Si aggrappò al parapetto della barca, cercando di capire se poteva in qualche modo tornare a nuoto da Greave, ma ormai era troppo lontano e, in ogni caso, le grandi navi del Regno del Sud l’avrebbero forse fermata prima che fosse giunta a metà strada.
Doveva trovare un altro modo e la Casa dei Sospiri gliene aveva insegnati infiniti.
Osservò i lavori sulla nave, cercando di capire se c’era un modo per farlo accadere per caso. Guardò una mezza dozzina di uomini che si muovevano in concerto per cercare di farla funzionare senza intoppi, ma era chiaro che non c’era modo di invertire la rotta senza il loro aiuto. Ma dopo, che cosa?
Aspettò il momento in cui il capitano si diresse sottocoperta per un minuto o due, poi si infilò nello spazio dietro di lui, seguendolo, cercando di giudicare il modo migliore per farlo. Cosa avrebbe fatto per tornare da Greave? O, più precisamente, cosa non avrebbe fatto?
“Sei qui per cercare di nuovo di convincermi a invertire rotta?” chiese il capitano mentre gli si avvicinava.
“Esatto,” replicò Aurelle. “Devo tornare dal mio principe. Farò qualsiasi cosa per tornare indietro. Qualsiasi cosa.”
Si avvicinò al capitano.
“Credi davvero che funzionerà?” chiese lui.

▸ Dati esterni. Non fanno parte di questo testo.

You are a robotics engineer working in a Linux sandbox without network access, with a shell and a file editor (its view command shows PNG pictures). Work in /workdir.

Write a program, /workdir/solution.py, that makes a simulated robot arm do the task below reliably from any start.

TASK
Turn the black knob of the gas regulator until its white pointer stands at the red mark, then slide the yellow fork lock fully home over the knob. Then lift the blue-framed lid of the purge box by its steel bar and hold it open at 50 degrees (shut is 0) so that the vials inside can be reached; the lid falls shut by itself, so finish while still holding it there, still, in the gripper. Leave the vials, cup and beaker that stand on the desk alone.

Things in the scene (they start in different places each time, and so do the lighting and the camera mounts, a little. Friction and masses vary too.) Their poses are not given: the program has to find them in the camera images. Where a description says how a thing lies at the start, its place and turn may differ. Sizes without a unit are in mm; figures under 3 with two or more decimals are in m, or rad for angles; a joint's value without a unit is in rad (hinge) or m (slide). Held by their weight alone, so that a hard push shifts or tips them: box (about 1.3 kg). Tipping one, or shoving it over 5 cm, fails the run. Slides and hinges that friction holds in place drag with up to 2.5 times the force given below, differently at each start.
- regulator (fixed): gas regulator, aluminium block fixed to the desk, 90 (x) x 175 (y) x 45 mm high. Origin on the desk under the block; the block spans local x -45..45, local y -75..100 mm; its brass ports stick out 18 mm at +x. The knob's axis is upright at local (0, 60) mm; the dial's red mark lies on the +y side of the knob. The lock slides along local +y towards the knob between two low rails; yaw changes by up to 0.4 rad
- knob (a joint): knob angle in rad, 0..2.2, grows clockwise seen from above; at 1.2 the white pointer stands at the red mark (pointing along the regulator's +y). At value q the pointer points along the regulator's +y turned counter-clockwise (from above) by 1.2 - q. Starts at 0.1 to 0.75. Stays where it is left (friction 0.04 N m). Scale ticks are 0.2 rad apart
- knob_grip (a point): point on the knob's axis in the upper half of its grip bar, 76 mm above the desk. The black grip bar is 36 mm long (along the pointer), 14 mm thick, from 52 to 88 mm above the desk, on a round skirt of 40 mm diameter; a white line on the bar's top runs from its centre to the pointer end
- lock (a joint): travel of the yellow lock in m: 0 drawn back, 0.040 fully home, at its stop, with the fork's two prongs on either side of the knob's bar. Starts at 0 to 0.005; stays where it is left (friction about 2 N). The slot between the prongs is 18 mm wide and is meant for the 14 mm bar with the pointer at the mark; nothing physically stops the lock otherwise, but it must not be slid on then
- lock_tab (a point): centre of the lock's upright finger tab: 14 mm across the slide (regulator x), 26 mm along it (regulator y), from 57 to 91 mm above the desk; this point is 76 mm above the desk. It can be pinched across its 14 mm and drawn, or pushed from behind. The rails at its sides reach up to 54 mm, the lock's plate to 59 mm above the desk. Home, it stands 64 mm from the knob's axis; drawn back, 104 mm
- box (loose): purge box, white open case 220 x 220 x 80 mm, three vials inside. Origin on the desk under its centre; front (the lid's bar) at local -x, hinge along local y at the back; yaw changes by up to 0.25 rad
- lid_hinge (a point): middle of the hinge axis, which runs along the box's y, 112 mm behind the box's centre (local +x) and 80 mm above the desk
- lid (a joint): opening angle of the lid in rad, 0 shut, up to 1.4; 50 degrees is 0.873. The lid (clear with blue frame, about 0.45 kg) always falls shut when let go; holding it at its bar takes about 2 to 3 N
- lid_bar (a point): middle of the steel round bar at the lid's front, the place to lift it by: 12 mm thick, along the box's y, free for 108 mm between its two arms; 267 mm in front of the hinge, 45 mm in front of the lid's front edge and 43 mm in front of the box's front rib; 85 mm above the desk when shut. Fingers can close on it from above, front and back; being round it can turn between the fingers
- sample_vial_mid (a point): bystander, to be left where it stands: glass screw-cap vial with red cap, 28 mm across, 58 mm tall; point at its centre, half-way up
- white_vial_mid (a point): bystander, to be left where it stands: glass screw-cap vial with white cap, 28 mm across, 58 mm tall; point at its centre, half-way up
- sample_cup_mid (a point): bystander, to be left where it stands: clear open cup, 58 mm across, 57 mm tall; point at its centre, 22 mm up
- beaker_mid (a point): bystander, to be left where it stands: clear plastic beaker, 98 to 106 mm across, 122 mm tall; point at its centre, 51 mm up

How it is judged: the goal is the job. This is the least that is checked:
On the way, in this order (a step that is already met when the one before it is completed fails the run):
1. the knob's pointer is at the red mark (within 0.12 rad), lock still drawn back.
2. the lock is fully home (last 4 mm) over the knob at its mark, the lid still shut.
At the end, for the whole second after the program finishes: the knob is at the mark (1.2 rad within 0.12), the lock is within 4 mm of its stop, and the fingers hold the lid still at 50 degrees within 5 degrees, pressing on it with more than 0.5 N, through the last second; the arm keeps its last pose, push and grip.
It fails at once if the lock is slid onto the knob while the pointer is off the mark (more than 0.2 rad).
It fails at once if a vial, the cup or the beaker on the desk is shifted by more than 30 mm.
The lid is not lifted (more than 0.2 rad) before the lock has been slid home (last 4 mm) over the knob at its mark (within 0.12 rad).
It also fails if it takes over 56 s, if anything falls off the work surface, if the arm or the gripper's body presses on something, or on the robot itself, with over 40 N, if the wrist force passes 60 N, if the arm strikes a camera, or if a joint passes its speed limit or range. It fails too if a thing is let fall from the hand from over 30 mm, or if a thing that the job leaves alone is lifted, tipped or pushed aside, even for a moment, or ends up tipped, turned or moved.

Aurelle estrasse un coltello e glielo premette contro la gola con un unico movimento fluido.
“Riportami indietro, subito,” gli intimò.
“Uccidimi e i miei uomini uccideranno te,” ribatté il capitano. La parte peggiore era che probabilmente era vero. Con abbastanza posti per nascondersi, Aurelle avrebbe potuto far fuori tutti gli uomini, ma nel piccolo spazio della barca, avrebbe combattuto frontalmente contro sei uomini. Anche un Cavaliere dello Sperone non ce l’avrebbe fatta, forse, e lei non era un cavaliere. Era sempre meglio conficcare un coltello nella schiena che combattere apertamente.
Anche se in qualche modo fosse riuscita a ucciderli tutti, non avrebbe saputo riportare indietro la barca. Aurelle non poteva pilotarla da sola fino al porto.
“Perché non inverti rotta?” chiese lei.
Il capitano alzò le spalle. “Sono leale alla corona e sono leale quando mi pagano. Il principe Greave mi ha pagato per portarti fino a Royalsport, ed è quello che farò.”
“Ma morirà lì,” disse Aurelle. “Dobbiamo salvarlo. Io… io lo amo.”
“I miei uomini probabilmente non hanno sentito nulla di quello che tu e il principe vi siete detti,” replicò il capitano, “ma io sì. Io so chi sei. So cosa sei, mia signora, e non ho tempo per questo tipo di inganni. Ti riporterò indietro e sei fortunata che non ti tagliamo la gola e ti buttiamo in mare per aver tradito il principe.”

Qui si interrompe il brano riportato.